Richard Deeming 9-Oct-20 3:24am

Your code is vulnerable to SQL Injection[^]. NEVER use string concatenation to build a SQL query. ALWAYS use a parameterized query.

PHP: SQL Injection - Manual[^]

Elyas Omer 9-Oct-20 4:51am

did you mean i have to do like this WHERE friends.friend = ?
and i use varibles instead of ? in execute function

Richard Deeming 9-Oct-20 4:52am

You need to use parameters. If you concatenate data values into the query, then your database can be hacked.

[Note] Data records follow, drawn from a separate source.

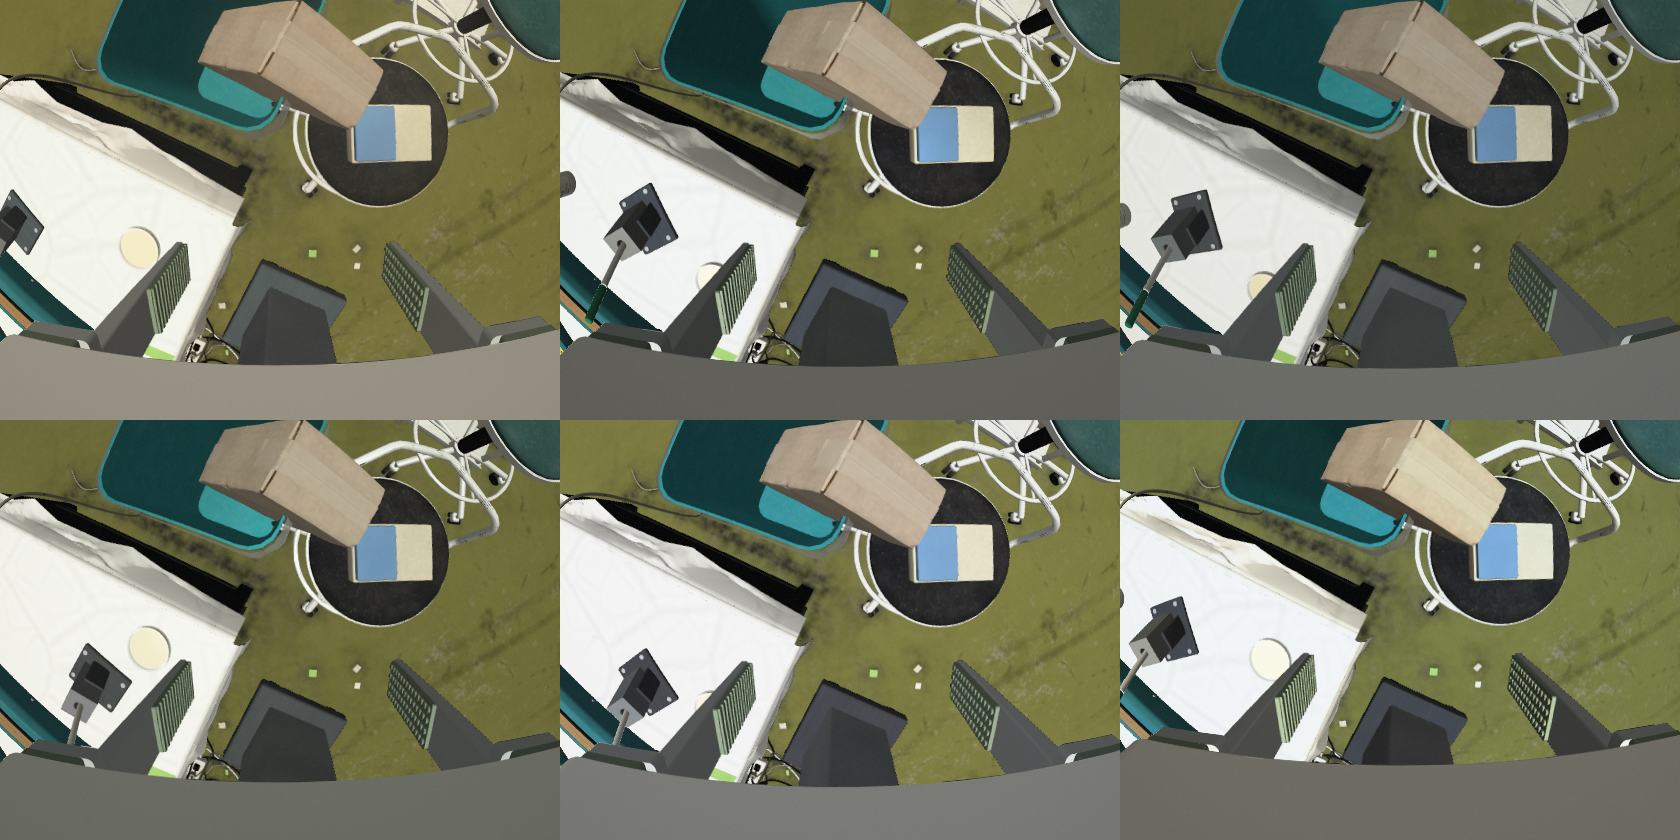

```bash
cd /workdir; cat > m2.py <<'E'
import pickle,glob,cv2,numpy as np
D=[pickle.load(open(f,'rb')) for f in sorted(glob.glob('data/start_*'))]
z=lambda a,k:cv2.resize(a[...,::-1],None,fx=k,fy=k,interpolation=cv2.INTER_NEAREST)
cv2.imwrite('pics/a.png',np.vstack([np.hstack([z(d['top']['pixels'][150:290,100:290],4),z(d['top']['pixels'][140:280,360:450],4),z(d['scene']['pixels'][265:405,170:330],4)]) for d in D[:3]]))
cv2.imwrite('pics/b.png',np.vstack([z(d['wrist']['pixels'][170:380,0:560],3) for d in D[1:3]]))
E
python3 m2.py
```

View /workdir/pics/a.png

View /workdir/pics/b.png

Richard Deeming 9-Oct-20 3:25am

Your code is also almost certainly vulnerable to cross-site scripting (XSS):
Cross Site Scripting (XSS) | OWASP[^]

You need to ensure that any user-controlled data is properly encoded when you display it.

Richard Deeming 9-Oct-20 3:26am

As to the name being shown as a number, that's down to your data. We can't help you with that, since we don't have access to your database.

Elyas Omer 9-Oct-20 4:39am

here is my sql basic code
i have linked friends table with users table on two keys to get the username and the friend name

CREATE TABLE `friends` (
`friend_id` int(11) NOT NULL,
`user_id` int(11) NOT NULL,
`friend` int(11) NOT NULL,
`friend_status` int(11) NOT NULL DEFAULT '1'
) ENGINE=InnoDB DEFAULT CHARSET=utf8;

ALTER TABLE `friends`
ADD PRIMARY KEY (`friend_id`),
ADD KEY `user_id` (`user_id`),
ADD KEY `friend` (`friend`);

ALTER TABLE `friends`
ADD CONSTRAINT `friends_ibfk_1` FOREIGN KEY (`user_id`) REFERENCES `users` (`user_id`) ON DELETE CASCADE ON UPDATE CASCADE,
ADD CONSTRAINT `friends_ibfk_2` FOREIGN KEY (`friend`) REFERENCES `users` (`user_id`) ON DELETE CASCADE ON UPDATE CASCADE;

Richard Deeming 9-Oct-20 4:48am

`friend` int(11) NOT NULL

You've declared the friend column to be an integer. Why would you be surprised that the values in that column are integers?

Elyas Omer 9-Oct-20 4:59am

because i linked it user_id as a foreign key in users table .
so how do i suppose to do that

Richard Deeming 9-Oct-20 5:10am

echo "<a href='profile?id=". $row['friend'] ."'>".$row['friend']."</a>";

You're displaying the friend column. That column contains a number.

If you want to display a different column, then specify the correct column name in your echo statement.

Elyas Omer 9-Oct-20 5:41am

ok in other way i tried this

$stmt = $conn->prepare("SELECT `friends`.*, users.username AS username, users.username AS friend_name FROM `friends` INNER JOIN `users` ON users.user_id = friends.user_id OR users.user_id = friends.friend WHERE friends.friend = '".$_SESSION['user_id']."'
OR friends.user_id = '".$_SESSION['user_id']."'");

echo "".$row['friend_name']."";

i get result as i want but the problem is it print out the username with the friends names and friends id's like this
friend1 id 3
username id 3
username id 6
friend2 id 6

Sandeep Mewara 9-Oct-20 3:26am

It would help if you share the expected output you see and the intended one.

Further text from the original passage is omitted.